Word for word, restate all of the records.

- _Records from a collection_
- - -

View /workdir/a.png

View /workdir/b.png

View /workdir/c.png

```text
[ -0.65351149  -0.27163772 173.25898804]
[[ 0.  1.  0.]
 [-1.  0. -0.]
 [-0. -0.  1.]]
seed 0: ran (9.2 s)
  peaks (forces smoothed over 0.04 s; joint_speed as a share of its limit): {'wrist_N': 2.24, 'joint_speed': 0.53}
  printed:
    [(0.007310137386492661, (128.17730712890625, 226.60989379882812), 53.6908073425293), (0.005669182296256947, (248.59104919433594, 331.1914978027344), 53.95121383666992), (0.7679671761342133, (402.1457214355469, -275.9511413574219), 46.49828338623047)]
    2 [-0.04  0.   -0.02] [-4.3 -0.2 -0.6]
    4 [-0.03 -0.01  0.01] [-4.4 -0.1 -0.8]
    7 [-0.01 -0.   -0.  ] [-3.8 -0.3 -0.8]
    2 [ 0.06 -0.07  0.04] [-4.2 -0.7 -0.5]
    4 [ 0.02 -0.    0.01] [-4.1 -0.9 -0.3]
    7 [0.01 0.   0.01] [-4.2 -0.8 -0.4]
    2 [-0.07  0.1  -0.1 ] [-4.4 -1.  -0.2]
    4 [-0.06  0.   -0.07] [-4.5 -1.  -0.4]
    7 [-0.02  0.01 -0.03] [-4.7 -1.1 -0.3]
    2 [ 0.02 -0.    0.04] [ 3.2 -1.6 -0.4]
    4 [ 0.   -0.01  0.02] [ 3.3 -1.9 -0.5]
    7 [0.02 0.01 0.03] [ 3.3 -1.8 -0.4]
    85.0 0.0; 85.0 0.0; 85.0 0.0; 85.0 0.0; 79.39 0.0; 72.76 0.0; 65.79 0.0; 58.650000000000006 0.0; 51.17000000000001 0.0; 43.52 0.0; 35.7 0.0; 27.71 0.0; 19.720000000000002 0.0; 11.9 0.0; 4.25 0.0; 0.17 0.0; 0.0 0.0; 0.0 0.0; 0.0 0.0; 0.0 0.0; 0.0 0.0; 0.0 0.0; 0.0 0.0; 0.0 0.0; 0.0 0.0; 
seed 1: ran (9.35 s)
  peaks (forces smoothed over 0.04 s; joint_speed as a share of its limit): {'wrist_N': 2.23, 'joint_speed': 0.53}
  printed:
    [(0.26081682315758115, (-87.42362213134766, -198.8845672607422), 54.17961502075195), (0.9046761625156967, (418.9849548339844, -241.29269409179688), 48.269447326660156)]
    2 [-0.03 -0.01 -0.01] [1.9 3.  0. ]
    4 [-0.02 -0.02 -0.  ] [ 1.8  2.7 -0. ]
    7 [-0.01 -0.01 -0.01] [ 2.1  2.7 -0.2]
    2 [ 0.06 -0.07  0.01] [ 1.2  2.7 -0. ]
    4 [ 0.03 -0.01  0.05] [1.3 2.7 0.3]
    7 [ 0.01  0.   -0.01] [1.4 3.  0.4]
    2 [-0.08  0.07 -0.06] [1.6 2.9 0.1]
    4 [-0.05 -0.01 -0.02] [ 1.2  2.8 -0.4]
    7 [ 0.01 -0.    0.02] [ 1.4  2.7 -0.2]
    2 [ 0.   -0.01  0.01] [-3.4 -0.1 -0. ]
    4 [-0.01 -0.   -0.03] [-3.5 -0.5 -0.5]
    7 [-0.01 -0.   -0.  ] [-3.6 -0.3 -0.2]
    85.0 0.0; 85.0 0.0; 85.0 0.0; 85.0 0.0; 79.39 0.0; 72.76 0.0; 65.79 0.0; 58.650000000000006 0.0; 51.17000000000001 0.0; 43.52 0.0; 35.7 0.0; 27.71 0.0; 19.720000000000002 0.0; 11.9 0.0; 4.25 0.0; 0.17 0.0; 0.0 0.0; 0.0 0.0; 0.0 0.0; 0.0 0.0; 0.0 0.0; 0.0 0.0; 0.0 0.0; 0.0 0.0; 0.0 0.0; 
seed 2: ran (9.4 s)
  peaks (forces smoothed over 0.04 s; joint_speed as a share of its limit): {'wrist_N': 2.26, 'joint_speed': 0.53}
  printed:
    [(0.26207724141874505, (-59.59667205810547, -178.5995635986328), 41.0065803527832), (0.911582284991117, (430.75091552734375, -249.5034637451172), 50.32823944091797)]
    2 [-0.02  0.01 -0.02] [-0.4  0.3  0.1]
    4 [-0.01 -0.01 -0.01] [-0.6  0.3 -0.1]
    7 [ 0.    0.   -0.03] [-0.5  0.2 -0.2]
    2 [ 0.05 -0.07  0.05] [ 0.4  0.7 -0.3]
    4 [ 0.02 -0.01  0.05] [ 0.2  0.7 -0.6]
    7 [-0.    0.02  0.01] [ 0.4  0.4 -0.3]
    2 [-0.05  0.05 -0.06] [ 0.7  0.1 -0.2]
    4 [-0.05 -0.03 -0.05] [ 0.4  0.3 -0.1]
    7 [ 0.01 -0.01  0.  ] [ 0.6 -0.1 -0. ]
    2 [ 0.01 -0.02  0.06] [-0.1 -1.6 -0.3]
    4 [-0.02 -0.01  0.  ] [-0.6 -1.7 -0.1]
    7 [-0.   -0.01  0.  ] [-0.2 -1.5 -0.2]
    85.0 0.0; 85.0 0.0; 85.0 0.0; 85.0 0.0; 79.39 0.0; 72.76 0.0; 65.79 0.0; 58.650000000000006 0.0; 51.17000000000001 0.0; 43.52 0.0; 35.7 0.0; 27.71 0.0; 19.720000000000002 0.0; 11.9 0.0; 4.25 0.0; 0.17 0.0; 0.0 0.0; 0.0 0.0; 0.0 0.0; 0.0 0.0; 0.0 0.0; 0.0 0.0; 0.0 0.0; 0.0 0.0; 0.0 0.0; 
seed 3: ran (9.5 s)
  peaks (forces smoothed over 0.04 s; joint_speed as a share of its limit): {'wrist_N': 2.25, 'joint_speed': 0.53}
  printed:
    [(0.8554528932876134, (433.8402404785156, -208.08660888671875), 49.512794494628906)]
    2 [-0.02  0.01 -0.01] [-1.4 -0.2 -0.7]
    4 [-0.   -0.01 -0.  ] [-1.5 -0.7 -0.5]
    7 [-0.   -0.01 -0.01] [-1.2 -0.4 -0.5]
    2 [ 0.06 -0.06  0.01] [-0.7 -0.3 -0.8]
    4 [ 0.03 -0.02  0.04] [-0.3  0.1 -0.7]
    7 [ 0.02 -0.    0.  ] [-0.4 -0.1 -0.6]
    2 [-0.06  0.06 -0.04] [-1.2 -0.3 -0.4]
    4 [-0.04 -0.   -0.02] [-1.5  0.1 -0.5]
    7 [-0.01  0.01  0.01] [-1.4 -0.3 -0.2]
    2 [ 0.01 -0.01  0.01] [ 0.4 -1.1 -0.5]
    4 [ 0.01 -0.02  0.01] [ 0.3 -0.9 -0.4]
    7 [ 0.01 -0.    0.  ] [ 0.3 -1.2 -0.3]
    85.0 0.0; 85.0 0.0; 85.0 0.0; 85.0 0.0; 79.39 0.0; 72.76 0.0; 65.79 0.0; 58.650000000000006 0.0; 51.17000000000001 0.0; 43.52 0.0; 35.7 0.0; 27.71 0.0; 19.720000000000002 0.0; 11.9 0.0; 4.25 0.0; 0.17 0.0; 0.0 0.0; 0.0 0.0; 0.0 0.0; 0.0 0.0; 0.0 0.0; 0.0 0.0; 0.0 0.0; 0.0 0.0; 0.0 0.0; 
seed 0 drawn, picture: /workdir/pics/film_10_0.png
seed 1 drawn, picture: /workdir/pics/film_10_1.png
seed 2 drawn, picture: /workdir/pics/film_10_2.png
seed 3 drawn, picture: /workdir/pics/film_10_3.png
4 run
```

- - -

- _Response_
View /workdir/a.png

View /workdir/b.png

View /workdir/c.png

```text
[ -0.65351149  -0.27163772 173.25898804]
[[ 0.  1.  0.]
 [-1.  0. -0.]
 [-0. -0.  1.]]
seed 0: ran (9.2 s)
  peaks (forces smoothed over 0.04 s; joint_speed as a share of its limit): {'wrist_N': 2.24, 'joint_speed': 0.53}
  printed:
    [(0.007310137386492661, (128.17730712890625, 226.60989379882812), 53.6908073425293), (0.005669182296256947, (248.59104919433594, 331.1914978027344), 53.95121383666992), (0.7679671761342133, (402.1457214355469, -275.9511413574219), 46.49828338623047)]
    2 [-0.04  0.   -0.02] [-4.3 -0.2 -0.6]
    4 [-0.03 -0.01  0.01] [-4.4 -0.1 -0.8]
    7 [-0.01 -0.   -0.  ] [-3.8 -0.3 -0.8]
    2 [ 0.06 -0.07  0.04] [-4.2 -0.7 -0.5]
    4 [ 0.02 -0.    0.01] [-4.1 -0.9 -0.3]
    7 [0.01 0.   0.01] [-4.2 -0.8 -0.4]
    2 [-0.07  0.1  -0.1 ] [-4.4 -1.  -0.2]
    4 [-0.06  0.   -0.07] [-4.5 -1.  -0.4]
    7 [-0.02  0.01 -0.03] [-4.7 -1.1 -0.3]
    2 [ 0.02 -0.    0.04] [ 3.2 -1.6 -0.4]
    4 [ 0.   -0.01  0.02] [ 3.3 -1.9 -0.5]
    7 [0.02 0.01 0.03] [ 3.3 -1.8 -0.4]
    85.0 0.0; 85.0 0.0; 85.0 0.0; 85.0 0.0; 79.39 0.0; 72.76 0.0; 65.79 0.0; 58.650000000000006 0.0; 51.17000000000001 0.0; 43.52 0.0; 35.7 0.0; 27.71 0.0; 19.720000000000002 0.0; 11.9 0.0; 4.25 0.0; 0.17 0.0; 0.0 0.0; 0.0 0.0; 0.0 0.0; 0.0 0.0; 0.0 0.0; 0.0 0.0; 0.0 0.0; 0.0 0.0; 0.0 0.0; 
seed 1: ran (9.35 s)
  peaks (forces smoothed over 0.04 s; joint_speed as a share of its limit): {'wrist_N': 2.23, 'joint_speed': 0.53}
  printed:
    [(0.26081682315758115, (-87.42362213134766, -198.8845672607422), 54.17961502075195), (0.9046761625156967, (418.9849548339844, -241.29269409179688), 48.269447326660156)]
    2 [-0.03 -0.01 -0.01] [1.9 3.  0. ]
    4 [-0.02 -0.02 -0.  ] [ 1.8  2.7 -0. ]
    7 [-0.01 -0.01 -0.01] [ 2.1  2.7 -0.2]
    2 [ 0.06 -0.07  0.01] [ 1.2  2.7 -0. ]
    4 [ 0.03 -0.01  0.05] [1.3 2.7 0.3]
    7 [ 0.01  0.   -0.01] [1.4 3.  0.4]
    2 [-0.08  0.07 -0.06] [1.6 2.9 0.1]
    4 [-0.05 -0.01 -0.02] [ 1.2  2.8 -0.4]
    7 [ 0.01 -0.    0.02] [ 1.4  2.7 -0.2]
    2 [ 0.   -0.01  0.01] [-3.4 -0.1 -0. ]
    4 [-0.01 -0.   -0.03] [-3.5 -0.5 -0.5]
    7 [-0.01 -0.   -0.  ] [-3.6 -0.3 -0.2]
    85.0 0.0; 85.0 0.0; 85.0 0.0; 85.0 0.0; 79.39 0.0; 72.76 0.0; 65.79 0.0; 58.650000000000006 0.0; 51.17000000000001 0.0; 43.52 0.0; 35.7 0.0; 27.71 0.0; 19.720000000000002 0.0; 11.9 0.0; 4.25 0.0; 0.17 0.0; 0.0 0.0; 0.0 0.0; 0.0 0.0; 0.0 0.0; 0.0 0.0; 0.0 0.0; 0.0 0.0; 0.0 0.0; 0.0 0.0; 
seed 2: ran (9.4 s)
  peaks (forces smoothed over 0.04 s; joint_speed as a share of its limit): {'wrist_N': 2.26, 'joint_speed': 0.53}
  printed:
    [(0.26207724141874505, (-59.59667205810547, -178.5995635986328), 41.0065803527832), (0.911582284991117, (430.75091552734375, -249.5034637451172), 50.32823944091797)]
    2 [-0.02  0.01 -0.02] [-0.4  0.3  0.1]
    4 [-0.01 -0.01 -0.01] [-0.6  0.3 -0.1]
    7 [ 0.    0.   -0.03] [-0.5  0.2 -0.2]
    2 [ 0.05 -0.07  0.05] [ 0.4  0.7 -0.3]
    4 [ 0.02 -0.01  0.05] [ 0.2  0.7 -0.6]
    7 [-0.    0.02  0.01] [ 0.4  0.4 -0.3]
    2 [-0.05  0.05 -0.06] [ 0.7  0.1 -0.2]
    4 [-0.05 -0.03 -0.05] [ 0.4  0.3 -0.1]
    7 [ 0.01 -0.01  0.  ] [ 0.6 -0.1 -0. ]
    2 [ 0.01 -0.02  0.06] [-0.1 -1.6 -0.3]
    4 [-0.02 -0.01  0.  ] [-0.6 -1.7 -0.1]
    7 [-0.   -0.01  0.  ] [-0.2 -1.5 -0.2]
    85.0 0.0; 85.0 0.0; 85.0 0.0; 85.0 0.0; 79.39 0.0; 72.76 0.0; 65.79 0.0; 58.650000000000006 0.0; 51.17000000000001 0.0; 43.52 0.0; 35.7 0.0; 27.71 0.0; 19.720000000000002 0.0; 11.9 0.0; 4.25 0.0; 0.17 0.0; 0.0 0.0; 0.0 0.0; 0.0 0.0; 0.0 0.0; 0.0 0.0; 0.0 0.0; 0.0 0.0; 0.0 0.0; 0.0 0.0; 
seed 3: ran (9.5 s)
  peaks (forces smoothed over 0.04 s; joint_speed as a share of its limit): {'wrist_N': 2.25, 'joint_speed': 0.53}
  printed:
    [(0.8554528932876134, (433.8402404785156, -208.08660888671875), 49.512794494628906)]
    2 [-0.02  0.01 -0.01] [-1.4 -0.2 -0.7]
    4 [-0.   -0.01 -0.  ] [-1.5 -0.7 -0.5]
    7 [-0.   -0.01 -0.01] [-1.2 -0.4 -0.5]
    2 [ 0.06 -0.06  0.01] [-0.7 -0.3 -0.8]
    4 [ 0.03 -0.02  0.04] [-0.3  0.1 -0.7]
    7 [ 0.02 -0.    0.  ] [-0.4 -0.1 -0.6]
    2 [-0.06  0.06 -0.04] [-1.2 -0.3 -0.4]
    4 [-0.04 -0.   -0.02] [-1.5  0.1 -0.5]
    7 [-0.01  0.01  0.01] [-1.4 -0.3 -0.2]
    2 [ 0.01 -0.01  0.01] [ 0.4 -1.1 -0.5]
    4 [ 0.01 -0.02  0.01] [ 0.3 -0.9 -0.4]
    7 [ 0.01 -0.    0.  ] [ 0.3 -1.2 -0.3]
    85.0 0.0; 85.0 0.0; 85.0 0.0; 85.0 0.0; 79.39 0.0; 72.76 0.0; 65.79 0.0; 58.650000000000006 0.0; 51.17000000000001 0.0; 43.52 0.0; 35.7 0.0; 27.71 0.0; 19.720000000000002 0.0; 11.9 0.0; 4.25 0.0; 0.17 0.0; 0.0 0.0; 0.0 0.0; 0.0 0.0; 0.0 0.0; 0.0 0.0; 0.0 0.0; 0.0 0.0; 0.0 0.0; 0.0 0.0; 
seed 0 drawn, picture: /workdir/pics/film_10_0.png
seed 1 drawn, picture: /workdir/pics/film_10_1.png
seed 2 drawn, picture: /workdir/pics/film_10_2.png
seed 3 drawn, picture: /workdir/pics/film_10_3.png
4 run
```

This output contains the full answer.